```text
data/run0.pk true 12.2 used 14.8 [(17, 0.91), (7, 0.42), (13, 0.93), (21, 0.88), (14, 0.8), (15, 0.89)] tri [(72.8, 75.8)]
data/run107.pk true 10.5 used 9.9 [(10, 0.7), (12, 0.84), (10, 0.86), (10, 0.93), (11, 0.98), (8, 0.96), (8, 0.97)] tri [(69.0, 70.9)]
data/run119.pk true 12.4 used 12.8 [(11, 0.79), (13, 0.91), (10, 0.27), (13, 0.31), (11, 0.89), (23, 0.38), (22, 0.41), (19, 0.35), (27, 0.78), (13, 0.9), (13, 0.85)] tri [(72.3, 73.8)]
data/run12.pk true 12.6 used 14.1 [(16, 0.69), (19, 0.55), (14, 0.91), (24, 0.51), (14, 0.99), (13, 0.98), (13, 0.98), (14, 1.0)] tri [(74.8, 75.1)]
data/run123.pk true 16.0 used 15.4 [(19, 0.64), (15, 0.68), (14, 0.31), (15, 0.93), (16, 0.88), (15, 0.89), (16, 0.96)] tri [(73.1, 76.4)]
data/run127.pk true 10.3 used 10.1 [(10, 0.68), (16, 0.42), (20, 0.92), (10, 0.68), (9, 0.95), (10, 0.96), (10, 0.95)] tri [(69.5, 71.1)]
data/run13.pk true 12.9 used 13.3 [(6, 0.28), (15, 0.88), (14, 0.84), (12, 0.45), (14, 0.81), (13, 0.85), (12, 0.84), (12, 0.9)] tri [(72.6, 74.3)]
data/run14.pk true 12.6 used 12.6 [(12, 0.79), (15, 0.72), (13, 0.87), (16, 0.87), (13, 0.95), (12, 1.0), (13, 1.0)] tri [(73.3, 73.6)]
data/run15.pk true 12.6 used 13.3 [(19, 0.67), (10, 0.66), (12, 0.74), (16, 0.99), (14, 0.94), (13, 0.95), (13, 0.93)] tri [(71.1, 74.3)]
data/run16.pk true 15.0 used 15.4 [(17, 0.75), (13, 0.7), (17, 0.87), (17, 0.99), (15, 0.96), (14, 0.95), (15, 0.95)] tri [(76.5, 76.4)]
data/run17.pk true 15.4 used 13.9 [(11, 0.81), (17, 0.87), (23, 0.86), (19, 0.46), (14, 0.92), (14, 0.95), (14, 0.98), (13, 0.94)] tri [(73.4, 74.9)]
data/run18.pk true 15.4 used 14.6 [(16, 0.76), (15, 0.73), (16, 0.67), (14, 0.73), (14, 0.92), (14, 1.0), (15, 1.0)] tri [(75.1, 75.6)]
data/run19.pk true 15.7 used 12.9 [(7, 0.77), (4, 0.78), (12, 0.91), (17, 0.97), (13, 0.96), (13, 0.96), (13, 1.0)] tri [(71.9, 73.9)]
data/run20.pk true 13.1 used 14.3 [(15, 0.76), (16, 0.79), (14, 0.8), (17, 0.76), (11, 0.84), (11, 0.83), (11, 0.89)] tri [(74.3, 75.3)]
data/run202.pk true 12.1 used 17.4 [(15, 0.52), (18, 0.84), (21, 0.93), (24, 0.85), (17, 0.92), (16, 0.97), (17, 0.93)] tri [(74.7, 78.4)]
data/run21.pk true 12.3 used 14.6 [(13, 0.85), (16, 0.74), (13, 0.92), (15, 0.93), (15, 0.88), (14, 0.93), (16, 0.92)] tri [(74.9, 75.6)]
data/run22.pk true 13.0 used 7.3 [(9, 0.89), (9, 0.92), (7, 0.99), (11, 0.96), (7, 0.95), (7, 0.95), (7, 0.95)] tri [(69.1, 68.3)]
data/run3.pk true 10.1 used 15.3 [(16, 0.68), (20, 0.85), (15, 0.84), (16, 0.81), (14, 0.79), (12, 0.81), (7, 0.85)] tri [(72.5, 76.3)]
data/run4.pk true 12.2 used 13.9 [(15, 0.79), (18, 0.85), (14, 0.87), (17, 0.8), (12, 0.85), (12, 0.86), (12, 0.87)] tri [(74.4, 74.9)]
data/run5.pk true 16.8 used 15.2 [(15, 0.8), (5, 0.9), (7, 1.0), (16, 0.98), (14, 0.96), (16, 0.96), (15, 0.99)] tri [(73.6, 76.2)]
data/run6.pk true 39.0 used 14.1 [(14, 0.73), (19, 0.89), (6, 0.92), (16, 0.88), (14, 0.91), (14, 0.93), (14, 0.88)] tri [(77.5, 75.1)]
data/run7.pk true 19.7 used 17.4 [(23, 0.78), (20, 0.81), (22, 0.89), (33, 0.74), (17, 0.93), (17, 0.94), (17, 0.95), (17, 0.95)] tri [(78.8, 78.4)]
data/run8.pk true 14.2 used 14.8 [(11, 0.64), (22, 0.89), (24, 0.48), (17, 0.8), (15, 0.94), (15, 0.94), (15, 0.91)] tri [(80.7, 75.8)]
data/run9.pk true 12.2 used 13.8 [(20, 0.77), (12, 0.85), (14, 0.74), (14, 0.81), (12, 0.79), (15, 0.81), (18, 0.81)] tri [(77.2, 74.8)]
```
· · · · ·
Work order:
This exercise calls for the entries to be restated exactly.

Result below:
```text
data/run0.pk true 12.2 used 14.8 [(17, 0.91), (7, 0.42), (13, 0.93), (21, 0.88), (14, 0.8), (15, 0.89)] tri [(72.8, 75.8)]
data/run107.pk true 10.5 used 9.9 [(10, 0.7), (12, 0.84), (10, 0.86), (10, 0.93), (11, 0.98), (8, 0.96), (8, 0.97)] tri [(69.0, 70.9)]
data/run119.pk true 12.4 used 12.8 [(11, 0.79), (13, 0.91), (10, 0.27), (13, 0.31), (11, 0.89), (23, 0.38), (22, 0.41), (19, 0.35), (27, 0.78), (13, 0.9), (13, 0.85)] tri [(72.3, 73.8)]
data/run12.pk true 12.6 used 14.1 [(16, 0.69), (19, 0.55), (14, 0.91), (24, 0.51), (14, 0.99), (13, 0.98), (13, 0.98), (14, 1.0)] tri [(74.8, 75.1)]
data/run123.pk true 16.0 used 15.4 [(19, 0.64), (15, 0.68), (14, 0.31), (15, 0.93), (16, 0.88), (15, 0.89), (16, 0.96)] tri [(73.1, 76.4)]
data/run127.pk true 10.3 used 10.1 [(10, 0.68), (16, 0.42), (20, 0.92), (10, 0.68), (9, 0.95), (10, 0.96), (10, 0.95)] tri [(69.5, 71.1)]
data/run13.pk true 12.9 used 13.3 [(6, 0.28), (15, 0.88), (14, 0.84), (12, 0.45), (14, 0.81), (13, 0.85), (12, 0.84), (12, 0.9)] tri [(72.6, 74.3)]
data/run14.pk true 12.6 used 12.6 [(12, 0.79), (15, 0.72), (13, 0.87), (16, 0.87), (13, 0.95), (12, 1.0), (13, 1.0)] tri [(73.3, 73.6)]
data/run15.pk true 12.6 used 13.3 [(19, 0.67), (10, 0.66), (12, 0.74), (16, 0.99), (14, 0.94), (13, 0.95), (13, 0.93)] tri [(71.1, 74.3)]
data/run16.pk true 15.0 used 15.4 [(17, 0.75), (13, 0.7), (17, 0.87), (17, 0.99), (15, 0.96), (14, 0.95), (15, 0.95)] tri [(76.5, 76.4)]
data/run17.pk true 15.4 used 13.9 [(11, 0.81), (17, 0.87), (23, 0.86), (19, 0.46), (14, 0.92), (14, 0.95), (14, 0.98), (13, 0.94)] tri [(73.4, 74.9)]
data/run18.pk true 15.4 used 14.6 [(16, 0.76), (15, 0.73), (16, 0.67), (14, 0.73), (14, 0.92), (14, 1.0), (15, 1.0)] tri [(75.1, 75.6)]
data/run19.pk true 15.7 used 12.9 [(7, 0.77), (4, 0.78), (12, 0.91), (17, 0.97), (13, 0.96), (13, 0.96), (13, 1.0)] tri [(71.9, 73.9)]
data/run20.pk true 13.1 used 14.3 [(15, 0.76), (16, 0.79), (14, 0.8), (17, 0.76), (11, 0.84), (11, 0.83), (11, 0.89)] tri [(74.3, 75.3)]
data/run202.pk true 12.1 used 17.4 [(15, 0.52), (18, 0.84), (21, 0.93), (24, 0.85), (17, 0.92), (16, 0.97), (17, 0.93)] tri [(74.7, 78.4)]
data/run21.pk true 12.3 used 14.6 [(13, 0.85), (16, 0.74), (13, 0.92), (15, 0.93), (15, 0.88), (14, 0.93), (16, 0.92)] tri [(74.9, 75.6)]
data/run22.pk true 13.0 used 7.3 [(9, 0.89), (9, 0.92), (7, 0.99), (11, 0.96), (7, 0.95), (7, 0.95), (7, 0.95)] tri [(69.1, 68.3)]
data/run3.pk true 10.1 used 15.3 [(16, 0.68), (20, 0.85), (15, 0.84), (16, 0.81), (14, 0.79), (12, 0.81), (7, 0.85)] tri [(72.5, 76.3)]
data/run4.pk true 12.2 used 13.9 [(15, 0.79), (18, 0.85), (14, 0.87), (17, 0.8), (12, 0.85), (12, 0.86), (12, 0.87)] tri [(74.4, 74.9)]
data/run5.pk true 16.8 used 15.2 [(15, 0.8), (5, 0.9), (7, 1.0), (16, 0.98), (14, 0.96), (16, 0.96), (15, 0.99)] tri [(73.6, 76.2)]
data/run6.pk true 39.0 used 14.1 [(14, 0.73), (19, 0.89), (6, 0.92), (16, 0.88), (14, 0.91), (14, 0.93), (14, 0.88)] tri [(77.5, 75.1)]
data/run7.pk true 19.7 used 17.4 [(23, 0.78), (20, 0.81), (22, 0.89), (33, 0.74), (17, 0.93), (17, 0.94), (17, 0.95), (17, 0.95)] tri [(78.8, 78.4)]
data/run8.pk true 14.2 used 14.8 [(11, 0.64), (22, 0.89), (24, 0.48), (17, 0.8), (15, 0.94), (15, 0.94), (15, 0.91)] tri [(80.7, 75.8)]
data/run9.pk true 12.2 used 13.8 [(20, 0.77), (12, 0.85), (14, 0.74), (14, 0.81), (12, 0.79), (15, 0.81), (18, 0.81)] tri [(77.2, 74.8)]
```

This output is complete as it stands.